After Abram had allowed Lot to choose what looked like the more prosperous land, God came to the patriarch and reaffirmed the promises given earlier. God told Abram to do the exact opposite of what Lot did. Lot had “looked up and saw the whole plain of the Jordan.” Abram was told by God to lift up his eyes to the promise. God then expanded the promise by declaring to Abram that his descendants were going to be so numerous that to count them would be like trying to count each particle of dust on the earth. This must have been a staggering prospect for Abram, who as yet had no children. Yet how much better the prospect for him than for Lot because behind the promise was the word of God.
After Lot moved his tent toward the wicked city of Sodom, Abram moved his tent to Mamre and once more built an altar to the Lord. Lot had moved for personal gain; Abram moved for spiritual strength.
Rev. Wybren Oord recently moved from Kalamazoo, Michigan to serve as co-pastor at the Trinity Reformed Church in Lethbridge, Alberta. He is also the editor of The Outlook.
Points to Ponder and Discuss
1. Both Abram and Lot became wealthy in livestock. How did each respond to his wealth? What is the teaching of the Bible concerning wealth and the Christian?

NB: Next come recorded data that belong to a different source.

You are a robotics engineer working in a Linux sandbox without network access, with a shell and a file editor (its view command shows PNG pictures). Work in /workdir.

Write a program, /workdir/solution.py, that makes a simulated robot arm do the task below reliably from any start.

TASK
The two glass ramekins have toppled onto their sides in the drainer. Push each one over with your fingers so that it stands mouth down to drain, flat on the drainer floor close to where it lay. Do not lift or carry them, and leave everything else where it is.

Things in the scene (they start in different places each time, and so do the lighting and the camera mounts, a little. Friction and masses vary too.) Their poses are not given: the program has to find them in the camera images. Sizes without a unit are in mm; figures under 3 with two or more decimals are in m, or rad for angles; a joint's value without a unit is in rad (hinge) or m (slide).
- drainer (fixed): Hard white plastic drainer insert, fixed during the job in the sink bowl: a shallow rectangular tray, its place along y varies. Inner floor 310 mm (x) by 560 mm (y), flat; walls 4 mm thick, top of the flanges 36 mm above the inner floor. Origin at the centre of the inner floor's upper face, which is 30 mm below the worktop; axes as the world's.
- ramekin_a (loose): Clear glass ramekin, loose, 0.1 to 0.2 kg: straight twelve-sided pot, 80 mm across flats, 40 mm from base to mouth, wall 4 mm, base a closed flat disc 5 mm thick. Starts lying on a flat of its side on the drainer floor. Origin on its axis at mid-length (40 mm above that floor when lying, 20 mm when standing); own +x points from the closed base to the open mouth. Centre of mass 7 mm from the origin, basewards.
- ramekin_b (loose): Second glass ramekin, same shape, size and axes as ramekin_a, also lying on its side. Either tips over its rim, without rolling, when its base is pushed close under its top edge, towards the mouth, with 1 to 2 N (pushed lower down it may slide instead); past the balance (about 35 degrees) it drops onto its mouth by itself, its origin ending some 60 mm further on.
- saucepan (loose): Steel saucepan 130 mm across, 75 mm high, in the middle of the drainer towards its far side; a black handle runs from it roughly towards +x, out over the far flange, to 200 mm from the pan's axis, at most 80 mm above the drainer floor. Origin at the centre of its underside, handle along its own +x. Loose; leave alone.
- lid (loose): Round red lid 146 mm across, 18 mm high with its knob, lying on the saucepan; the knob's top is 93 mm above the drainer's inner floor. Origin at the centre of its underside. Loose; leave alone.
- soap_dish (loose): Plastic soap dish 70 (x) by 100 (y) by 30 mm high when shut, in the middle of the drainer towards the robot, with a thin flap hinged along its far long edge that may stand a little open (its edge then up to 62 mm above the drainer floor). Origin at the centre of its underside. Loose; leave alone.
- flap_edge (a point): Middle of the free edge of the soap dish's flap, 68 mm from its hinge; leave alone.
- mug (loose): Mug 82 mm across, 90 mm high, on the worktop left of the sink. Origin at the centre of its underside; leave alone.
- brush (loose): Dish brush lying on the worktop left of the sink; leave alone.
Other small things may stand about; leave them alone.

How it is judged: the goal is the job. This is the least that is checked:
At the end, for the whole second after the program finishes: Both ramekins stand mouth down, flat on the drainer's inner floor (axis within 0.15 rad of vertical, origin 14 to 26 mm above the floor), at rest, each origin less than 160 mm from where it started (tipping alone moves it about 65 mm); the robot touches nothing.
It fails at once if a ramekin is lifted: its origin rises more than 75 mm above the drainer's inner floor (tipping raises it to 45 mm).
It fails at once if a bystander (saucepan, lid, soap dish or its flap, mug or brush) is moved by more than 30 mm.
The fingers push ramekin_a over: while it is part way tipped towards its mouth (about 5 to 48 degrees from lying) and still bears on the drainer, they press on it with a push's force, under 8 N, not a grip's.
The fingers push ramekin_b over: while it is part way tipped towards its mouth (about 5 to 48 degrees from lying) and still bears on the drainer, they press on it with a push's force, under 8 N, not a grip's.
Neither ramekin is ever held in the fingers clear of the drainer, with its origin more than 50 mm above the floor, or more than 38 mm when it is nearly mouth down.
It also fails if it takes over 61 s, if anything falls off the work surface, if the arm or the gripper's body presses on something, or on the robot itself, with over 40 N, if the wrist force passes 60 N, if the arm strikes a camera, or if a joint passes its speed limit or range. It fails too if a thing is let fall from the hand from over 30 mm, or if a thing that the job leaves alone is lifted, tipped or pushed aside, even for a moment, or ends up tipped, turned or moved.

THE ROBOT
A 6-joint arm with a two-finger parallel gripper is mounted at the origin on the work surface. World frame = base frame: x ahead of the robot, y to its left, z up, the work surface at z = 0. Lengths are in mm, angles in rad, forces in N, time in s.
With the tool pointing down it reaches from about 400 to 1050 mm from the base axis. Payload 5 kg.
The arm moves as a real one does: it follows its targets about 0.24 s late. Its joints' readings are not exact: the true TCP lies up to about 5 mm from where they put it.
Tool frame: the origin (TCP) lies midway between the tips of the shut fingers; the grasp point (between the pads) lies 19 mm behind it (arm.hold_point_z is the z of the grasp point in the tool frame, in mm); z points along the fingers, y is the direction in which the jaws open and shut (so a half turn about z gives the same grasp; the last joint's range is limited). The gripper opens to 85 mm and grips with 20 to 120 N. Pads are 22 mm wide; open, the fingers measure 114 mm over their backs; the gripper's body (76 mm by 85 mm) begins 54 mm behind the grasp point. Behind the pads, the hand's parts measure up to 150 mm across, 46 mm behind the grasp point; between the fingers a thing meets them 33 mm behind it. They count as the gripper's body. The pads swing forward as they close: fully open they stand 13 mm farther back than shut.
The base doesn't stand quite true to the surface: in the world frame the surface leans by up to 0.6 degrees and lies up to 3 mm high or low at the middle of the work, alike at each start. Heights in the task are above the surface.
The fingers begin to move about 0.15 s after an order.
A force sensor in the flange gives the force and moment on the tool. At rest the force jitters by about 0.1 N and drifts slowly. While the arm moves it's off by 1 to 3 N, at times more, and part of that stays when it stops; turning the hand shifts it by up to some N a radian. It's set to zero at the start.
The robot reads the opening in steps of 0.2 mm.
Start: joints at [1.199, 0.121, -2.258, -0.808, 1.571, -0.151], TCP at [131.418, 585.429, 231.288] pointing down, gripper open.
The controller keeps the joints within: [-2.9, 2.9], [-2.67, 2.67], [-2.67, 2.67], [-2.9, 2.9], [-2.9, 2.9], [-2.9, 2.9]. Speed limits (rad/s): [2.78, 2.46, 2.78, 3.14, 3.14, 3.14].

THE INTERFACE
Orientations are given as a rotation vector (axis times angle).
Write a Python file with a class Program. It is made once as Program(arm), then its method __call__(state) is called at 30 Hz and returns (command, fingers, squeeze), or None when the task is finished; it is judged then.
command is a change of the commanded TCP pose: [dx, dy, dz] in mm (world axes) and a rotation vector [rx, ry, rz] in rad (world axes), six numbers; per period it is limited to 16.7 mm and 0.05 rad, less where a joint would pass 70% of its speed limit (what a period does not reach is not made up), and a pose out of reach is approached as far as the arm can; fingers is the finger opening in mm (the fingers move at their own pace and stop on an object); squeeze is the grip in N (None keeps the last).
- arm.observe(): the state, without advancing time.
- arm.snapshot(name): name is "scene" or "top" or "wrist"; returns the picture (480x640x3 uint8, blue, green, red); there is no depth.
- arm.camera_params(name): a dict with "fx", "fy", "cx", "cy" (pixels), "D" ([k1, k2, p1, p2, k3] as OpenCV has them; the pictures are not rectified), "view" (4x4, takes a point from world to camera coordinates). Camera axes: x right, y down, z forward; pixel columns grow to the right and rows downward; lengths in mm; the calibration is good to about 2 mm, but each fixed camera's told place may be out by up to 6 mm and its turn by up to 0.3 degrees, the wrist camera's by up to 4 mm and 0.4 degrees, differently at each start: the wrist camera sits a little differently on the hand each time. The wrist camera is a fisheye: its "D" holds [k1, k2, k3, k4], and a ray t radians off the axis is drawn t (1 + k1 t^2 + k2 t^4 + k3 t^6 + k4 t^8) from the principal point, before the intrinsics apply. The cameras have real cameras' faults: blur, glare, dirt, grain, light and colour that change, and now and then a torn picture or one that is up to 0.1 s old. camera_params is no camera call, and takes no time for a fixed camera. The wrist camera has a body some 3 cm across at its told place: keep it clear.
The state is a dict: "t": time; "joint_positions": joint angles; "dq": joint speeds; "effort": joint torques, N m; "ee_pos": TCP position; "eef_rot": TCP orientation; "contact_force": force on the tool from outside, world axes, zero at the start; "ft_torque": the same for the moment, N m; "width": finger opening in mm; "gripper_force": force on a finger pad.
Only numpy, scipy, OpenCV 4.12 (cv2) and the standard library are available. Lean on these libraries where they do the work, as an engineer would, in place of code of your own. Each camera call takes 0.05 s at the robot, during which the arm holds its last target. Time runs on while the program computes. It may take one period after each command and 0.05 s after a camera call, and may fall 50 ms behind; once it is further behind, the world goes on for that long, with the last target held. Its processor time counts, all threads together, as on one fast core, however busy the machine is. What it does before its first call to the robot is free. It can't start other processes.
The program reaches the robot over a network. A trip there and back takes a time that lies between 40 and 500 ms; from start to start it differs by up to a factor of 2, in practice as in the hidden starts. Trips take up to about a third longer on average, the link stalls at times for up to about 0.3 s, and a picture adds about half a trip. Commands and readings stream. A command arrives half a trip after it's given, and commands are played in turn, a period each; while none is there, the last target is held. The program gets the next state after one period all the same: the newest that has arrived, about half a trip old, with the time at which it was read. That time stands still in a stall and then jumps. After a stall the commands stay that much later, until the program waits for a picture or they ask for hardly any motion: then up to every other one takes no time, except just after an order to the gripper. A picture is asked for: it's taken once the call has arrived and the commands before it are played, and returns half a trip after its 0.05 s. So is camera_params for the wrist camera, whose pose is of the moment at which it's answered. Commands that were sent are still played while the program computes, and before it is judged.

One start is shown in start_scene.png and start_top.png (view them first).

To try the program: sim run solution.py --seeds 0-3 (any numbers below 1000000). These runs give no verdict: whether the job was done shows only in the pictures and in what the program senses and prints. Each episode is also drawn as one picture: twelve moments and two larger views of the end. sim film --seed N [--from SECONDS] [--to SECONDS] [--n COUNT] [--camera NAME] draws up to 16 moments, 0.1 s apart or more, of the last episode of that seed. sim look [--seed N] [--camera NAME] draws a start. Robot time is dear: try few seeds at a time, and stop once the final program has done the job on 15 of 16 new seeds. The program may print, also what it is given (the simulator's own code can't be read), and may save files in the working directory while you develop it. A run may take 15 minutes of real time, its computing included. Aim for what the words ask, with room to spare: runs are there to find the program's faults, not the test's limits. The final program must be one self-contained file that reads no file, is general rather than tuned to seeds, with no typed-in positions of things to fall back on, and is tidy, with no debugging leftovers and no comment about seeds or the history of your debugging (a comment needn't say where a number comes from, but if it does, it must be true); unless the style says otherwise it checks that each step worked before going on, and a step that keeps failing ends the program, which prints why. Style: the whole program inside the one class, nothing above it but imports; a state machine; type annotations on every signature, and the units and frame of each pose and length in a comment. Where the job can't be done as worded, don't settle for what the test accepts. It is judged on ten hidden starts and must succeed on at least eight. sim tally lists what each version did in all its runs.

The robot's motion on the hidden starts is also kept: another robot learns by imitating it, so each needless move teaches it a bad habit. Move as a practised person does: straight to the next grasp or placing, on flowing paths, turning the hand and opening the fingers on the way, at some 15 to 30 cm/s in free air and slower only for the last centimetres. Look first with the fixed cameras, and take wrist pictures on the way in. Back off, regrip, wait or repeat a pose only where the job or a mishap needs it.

2. In what ways can the lure of affluence blind us to more important values?
3. Discuss the peaceful way in which Abram resolves the strife.
4. The land in the plain was said to be “like the garden of the Lord” and “like the land of Egypt.” Contrast these two descriptions of the narrator.
5. Lot was tempted when he saw the plush, well-watered plain along the Jordan. Give examples of similar temptations where what you thought was good really turned out to be bad.
6. Second Peter 2:7 describes Lot as a righteous man. Trace Lot’s downfall. What effect did it have on his family?
7. What effect did the decision of Lot have on Abram? What does this lesson teach us about the decisions we have to make in life?
8. How does Lot’s moving away further fulfill the call that God had given to Abram? How does God reassure Abram after Lot had moved away?
9. Compare the promises of God made in 13:14–17 with earlier versions of the promises. How does the wording in this chapter intensify what was said before?